Abstract
Most cancer deaths occur from metastatic spread of cancer cells. Immunotherapy and gene therapy are appealing modalities to treat cancer, not only because tumors that are resistant to conventional treatment such as radiation and chemotherapy can be treated using immunologic and genetic approaches, but also because these modalities can reach distant metastases and tumors that are inaccessible for conventional treatment. One gene therapy-based immunologic approach that has shown preclinical promise in laboratory animals is the use of Fas ligand (FasL) gene transfer. FasL promotes tumor cell killing directly and indirectly, and it induces reliable antitumor immune responses that protect animals against subsequent tumor challenge. Yet, despite the unquestioned benefits to study mechanistic questions, factors such as size, pharmacokinetic distribution, and route of administration preclude precise extrapolation of safety data from laboratory mice to humans.

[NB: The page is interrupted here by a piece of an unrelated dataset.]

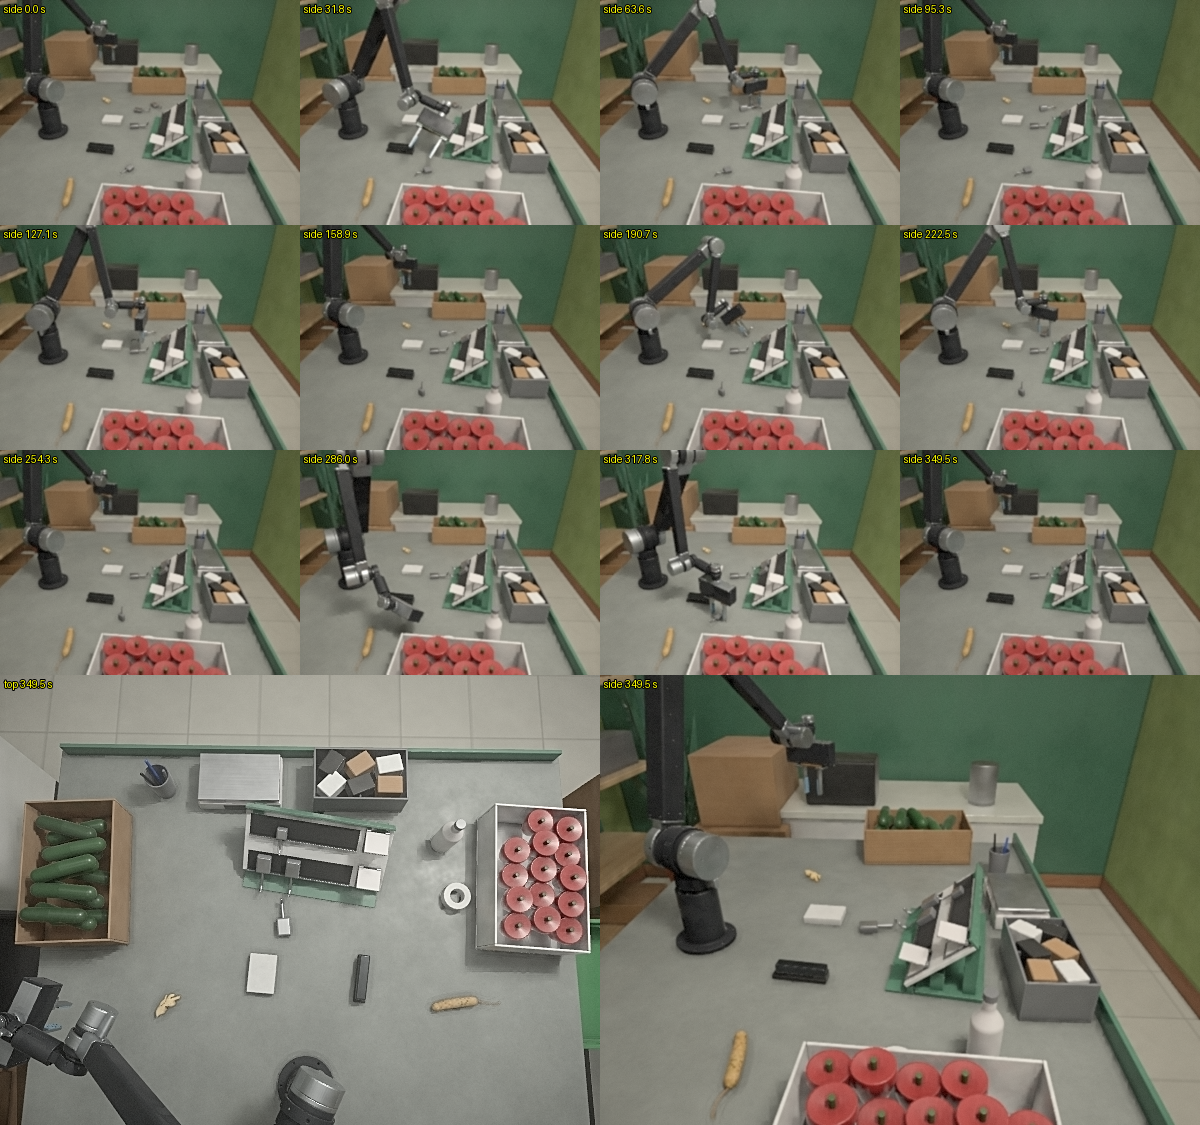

We have used spontaneous cancers of dogs as intermediaries for translational studies because the size and physiology of dogs, as well as the natural history of homologous tumors in this species resemble those of humans more closely than rodent models created in the laboratory. Here, we use appendicular osteosarcoma (OS) as an example to document clinical and biological similarities between the disease in dogs and humans. Specifically, we underscore the unique properties of this model to develop therapy approaches prior to translation into clinical trials of human cancer patients.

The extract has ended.